HARBINGERS of peace, pigeons carry messages of friendship. One that flew over India’s troubled border with Pakistan last week brought a handwritten note in Urdu warning Indian Prime Minister Narendra Modi against any “misadventure”.

The South Asian neighbours are in denial mode. A terror attack on an Indian military camp in Uri emanates from across the Line of Control (LoC) in Jammu and Kashmir. India blames Pakistan; the latter denies it.

Eleven days later, Indian forces carry out a “surgical strike” across the LoC on militants’ camps. India claims evidence. But Pakistan shows foreign media the purported spots to rubbish this claim. Presence and activities of the militants is not denied, though.

With its own doubtful record, Pakistan complains of “human rights abuses” in the Kashmir Valley. And India is loath to admit that in two months of street protests, a hundred people have been killed.

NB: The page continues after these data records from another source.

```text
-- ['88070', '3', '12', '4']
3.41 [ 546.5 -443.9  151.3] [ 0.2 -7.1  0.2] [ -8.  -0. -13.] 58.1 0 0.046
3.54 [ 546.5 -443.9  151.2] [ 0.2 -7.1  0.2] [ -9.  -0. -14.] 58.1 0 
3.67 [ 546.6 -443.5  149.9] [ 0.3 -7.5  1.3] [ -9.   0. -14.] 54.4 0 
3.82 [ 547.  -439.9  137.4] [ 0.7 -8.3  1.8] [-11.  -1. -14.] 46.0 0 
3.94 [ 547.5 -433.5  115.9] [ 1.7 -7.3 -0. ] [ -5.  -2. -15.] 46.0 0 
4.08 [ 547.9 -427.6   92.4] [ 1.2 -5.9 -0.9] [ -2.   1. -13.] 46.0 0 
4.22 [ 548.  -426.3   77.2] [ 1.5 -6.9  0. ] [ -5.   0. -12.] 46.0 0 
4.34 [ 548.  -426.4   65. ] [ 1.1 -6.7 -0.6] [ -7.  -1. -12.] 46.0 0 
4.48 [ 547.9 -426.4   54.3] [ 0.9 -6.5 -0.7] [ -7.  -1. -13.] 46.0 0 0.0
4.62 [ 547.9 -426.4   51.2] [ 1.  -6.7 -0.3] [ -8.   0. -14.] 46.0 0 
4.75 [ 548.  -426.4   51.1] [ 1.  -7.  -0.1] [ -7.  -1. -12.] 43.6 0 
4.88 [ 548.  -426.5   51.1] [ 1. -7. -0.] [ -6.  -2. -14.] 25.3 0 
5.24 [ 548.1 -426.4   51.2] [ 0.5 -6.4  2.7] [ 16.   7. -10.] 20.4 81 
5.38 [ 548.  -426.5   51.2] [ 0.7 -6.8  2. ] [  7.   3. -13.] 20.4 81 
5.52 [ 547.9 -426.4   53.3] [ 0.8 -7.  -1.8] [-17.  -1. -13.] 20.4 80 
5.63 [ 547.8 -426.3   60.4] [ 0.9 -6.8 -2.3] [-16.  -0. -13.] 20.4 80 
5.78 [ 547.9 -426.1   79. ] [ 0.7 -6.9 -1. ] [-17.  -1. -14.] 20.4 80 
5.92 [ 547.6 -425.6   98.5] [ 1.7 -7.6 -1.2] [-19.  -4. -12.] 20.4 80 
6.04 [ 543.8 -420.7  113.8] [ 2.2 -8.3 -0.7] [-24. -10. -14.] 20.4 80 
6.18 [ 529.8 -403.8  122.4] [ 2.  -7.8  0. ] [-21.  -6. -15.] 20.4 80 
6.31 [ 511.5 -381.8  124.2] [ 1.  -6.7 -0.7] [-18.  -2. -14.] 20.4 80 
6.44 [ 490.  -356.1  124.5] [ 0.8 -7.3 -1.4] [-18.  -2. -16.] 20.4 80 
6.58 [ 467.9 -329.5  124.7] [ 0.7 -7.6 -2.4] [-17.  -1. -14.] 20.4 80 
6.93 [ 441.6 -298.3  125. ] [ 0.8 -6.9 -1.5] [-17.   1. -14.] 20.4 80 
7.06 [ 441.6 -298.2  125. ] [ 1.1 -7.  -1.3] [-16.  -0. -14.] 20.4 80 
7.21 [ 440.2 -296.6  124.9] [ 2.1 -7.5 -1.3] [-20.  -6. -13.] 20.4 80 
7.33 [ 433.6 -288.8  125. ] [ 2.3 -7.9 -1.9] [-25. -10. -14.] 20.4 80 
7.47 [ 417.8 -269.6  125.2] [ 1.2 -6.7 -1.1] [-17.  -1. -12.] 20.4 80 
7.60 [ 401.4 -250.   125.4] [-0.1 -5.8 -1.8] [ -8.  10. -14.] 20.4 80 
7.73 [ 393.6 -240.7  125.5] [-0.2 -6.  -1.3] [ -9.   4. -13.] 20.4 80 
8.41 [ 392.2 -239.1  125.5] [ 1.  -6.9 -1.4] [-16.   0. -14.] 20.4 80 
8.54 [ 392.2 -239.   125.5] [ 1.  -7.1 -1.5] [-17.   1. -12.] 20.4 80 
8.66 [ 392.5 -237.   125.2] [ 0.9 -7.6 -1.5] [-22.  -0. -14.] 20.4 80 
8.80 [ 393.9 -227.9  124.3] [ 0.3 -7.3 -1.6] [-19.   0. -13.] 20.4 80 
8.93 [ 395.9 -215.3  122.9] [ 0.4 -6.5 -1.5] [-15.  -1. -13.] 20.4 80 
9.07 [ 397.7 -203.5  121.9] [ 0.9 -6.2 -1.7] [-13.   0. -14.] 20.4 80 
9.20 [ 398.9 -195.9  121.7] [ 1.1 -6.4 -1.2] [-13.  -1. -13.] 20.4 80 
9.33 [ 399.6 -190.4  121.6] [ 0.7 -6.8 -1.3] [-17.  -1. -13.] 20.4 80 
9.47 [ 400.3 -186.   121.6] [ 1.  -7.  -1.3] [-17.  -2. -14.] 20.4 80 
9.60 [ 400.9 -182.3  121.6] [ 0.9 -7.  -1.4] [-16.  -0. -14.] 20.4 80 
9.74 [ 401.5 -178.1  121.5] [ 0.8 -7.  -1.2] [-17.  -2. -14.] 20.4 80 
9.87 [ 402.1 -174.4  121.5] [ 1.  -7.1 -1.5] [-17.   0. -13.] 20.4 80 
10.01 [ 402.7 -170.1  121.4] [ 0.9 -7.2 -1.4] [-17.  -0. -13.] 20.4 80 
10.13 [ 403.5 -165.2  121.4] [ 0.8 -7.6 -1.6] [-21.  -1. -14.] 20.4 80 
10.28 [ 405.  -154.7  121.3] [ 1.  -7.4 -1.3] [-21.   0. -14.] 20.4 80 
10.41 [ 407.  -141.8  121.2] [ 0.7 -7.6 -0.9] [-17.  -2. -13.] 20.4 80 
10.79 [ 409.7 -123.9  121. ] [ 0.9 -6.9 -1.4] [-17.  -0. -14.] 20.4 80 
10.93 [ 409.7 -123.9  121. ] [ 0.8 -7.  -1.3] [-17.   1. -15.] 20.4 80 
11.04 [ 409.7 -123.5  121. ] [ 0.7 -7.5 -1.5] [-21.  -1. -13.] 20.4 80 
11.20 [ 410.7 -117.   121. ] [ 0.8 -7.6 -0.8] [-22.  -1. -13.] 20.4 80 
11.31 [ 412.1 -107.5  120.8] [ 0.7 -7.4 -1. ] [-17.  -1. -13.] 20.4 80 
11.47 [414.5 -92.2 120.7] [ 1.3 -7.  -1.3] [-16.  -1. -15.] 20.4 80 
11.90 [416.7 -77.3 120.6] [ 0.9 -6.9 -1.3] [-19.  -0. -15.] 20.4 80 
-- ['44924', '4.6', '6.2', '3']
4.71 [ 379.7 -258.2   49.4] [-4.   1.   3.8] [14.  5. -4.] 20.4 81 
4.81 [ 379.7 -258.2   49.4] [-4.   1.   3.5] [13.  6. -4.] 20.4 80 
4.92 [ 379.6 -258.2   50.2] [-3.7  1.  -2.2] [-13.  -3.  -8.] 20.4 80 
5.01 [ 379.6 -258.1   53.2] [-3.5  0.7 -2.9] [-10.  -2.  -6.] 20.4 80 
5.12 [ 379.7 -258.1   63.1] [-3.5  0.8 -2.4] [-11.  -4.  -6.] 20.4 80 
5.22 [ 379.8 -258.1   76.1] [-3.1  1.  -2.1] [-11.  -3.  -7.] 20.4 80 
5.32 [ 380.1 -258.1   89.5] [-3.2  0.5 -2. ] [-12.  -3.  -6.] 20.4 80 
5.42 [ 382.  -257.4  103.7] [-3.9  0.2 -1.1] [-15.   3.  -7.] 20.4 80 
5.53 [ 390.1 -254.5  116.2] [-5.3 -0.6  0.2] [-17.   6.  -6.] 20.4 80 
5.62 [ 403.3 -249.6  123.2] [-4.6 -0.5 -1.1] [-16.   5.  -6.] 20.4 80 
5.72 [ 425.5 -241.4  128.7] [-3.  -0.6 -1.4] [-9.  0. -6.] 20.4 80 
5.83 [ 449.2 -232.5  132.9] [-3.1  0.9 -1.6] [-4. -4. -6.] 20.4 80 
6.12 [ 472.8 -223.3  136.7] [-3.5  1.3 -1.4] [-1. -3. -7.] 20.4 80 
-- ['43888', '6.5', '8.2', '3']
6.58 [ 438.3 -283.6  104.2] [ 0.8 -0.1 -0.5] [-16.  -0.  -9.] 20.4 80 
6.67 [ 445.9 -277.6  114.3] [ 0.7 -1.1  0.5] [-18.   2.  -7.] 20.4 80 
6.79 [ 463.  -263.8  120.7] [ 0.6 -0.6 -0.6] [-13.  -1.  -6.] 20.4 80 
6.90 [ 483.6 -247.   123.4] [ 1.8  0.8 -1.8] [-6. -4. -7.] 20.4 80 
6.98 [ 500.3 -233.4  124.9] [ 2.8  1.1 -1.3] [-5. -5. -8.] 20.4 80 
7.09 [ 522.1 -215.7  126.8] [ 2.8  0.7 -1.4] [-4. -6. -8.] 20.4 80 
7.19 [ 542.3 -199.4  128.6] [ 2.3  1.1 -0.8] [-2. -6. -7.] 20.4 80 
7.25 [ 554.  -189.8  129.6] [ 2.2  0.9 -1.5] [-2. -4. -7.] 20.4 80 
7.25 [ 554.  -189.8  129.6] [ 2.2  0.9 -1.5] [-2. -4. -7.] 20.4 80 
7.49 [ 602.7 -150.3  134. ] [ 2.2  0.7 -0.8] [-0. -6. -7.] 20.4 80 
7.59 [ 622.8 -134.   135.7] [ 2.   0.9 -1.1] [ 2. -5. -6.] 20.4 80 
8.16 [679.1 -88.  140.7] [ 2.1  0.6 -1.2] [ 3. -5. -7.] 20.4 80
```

Details of the Indian counter-strike on the night between Sept 28 and 29 is common knowledge now. After deceptive movements for four days, as if preparing to launch a larger offensive, commandos using relatively light weapons crossed the LoC and destroyed the militants’ “launch pads”, killing eight.

Militants’ incursions across LoC begin at this time of the year. To prevent them, more such strikes could occur.

Modi declares that his country has never coveted territory. India seems to pursue the same logic that Pakistan has adopted for long: Needling an enemy is better than to fight that enemy unconstrained.

As the K-word incites passions on both sides, the world gets worried about the N-word, escalating war between two nuclear-armed adversaries.

Indians have said they targeted only the militants and not Pakistani soldiers or its people. Indeed, the Indian director-general of military operations informed his Pakistani counterpart on hotline that the brief operation had ended. If the idea was to avoid any escalation, nobody can tell if that would happen.

If India, as Modi said, would respond “at an opportune moment”, and did, Pakistan too could choose “an opportune moment”. Islamabad’s denial of Indian strikes seems part of its wait-watch-prepare-strike.

The Indians reason that Pakistan’s immensely popular and powerful army chief, General Raheel Sharif, would want to redeem himself before retiring in November. That is, if he is able to — or allowed to — retire at this juncture.

In striking back and going public, India has ended “strategic restraint” that successive governments had exercised, to the chagrin of the public, under tremendous pressures from major powers. The 2001 attack on its Parliament and the 2008 Mumbai terror attacks came close to an act of war. This year saw attacks on two military establishments in Gurdaspur and Pathankot in Punjab. Uri, with the highest 18 Indian casualties, has proved the breaking point.

The Indian counter-strikes signal that terror attacks are no longer a low-cost option for Pakistan (as enunciated by some of its experts), thriving under a nuclear threshold. Modi, who always advocated a muscular response to terrorism, has broken a psychological barrier. The new approach is “offensive defence”.

But, there are no illusions. Terrorism did not come to South Asia with al-Qaeda or the Islamic State, and it is not about to end. Two weeks after Uri and five days after India’s counter-strikes, militants again attacked an Indian military camp in Baramula in the Kashmir Valley.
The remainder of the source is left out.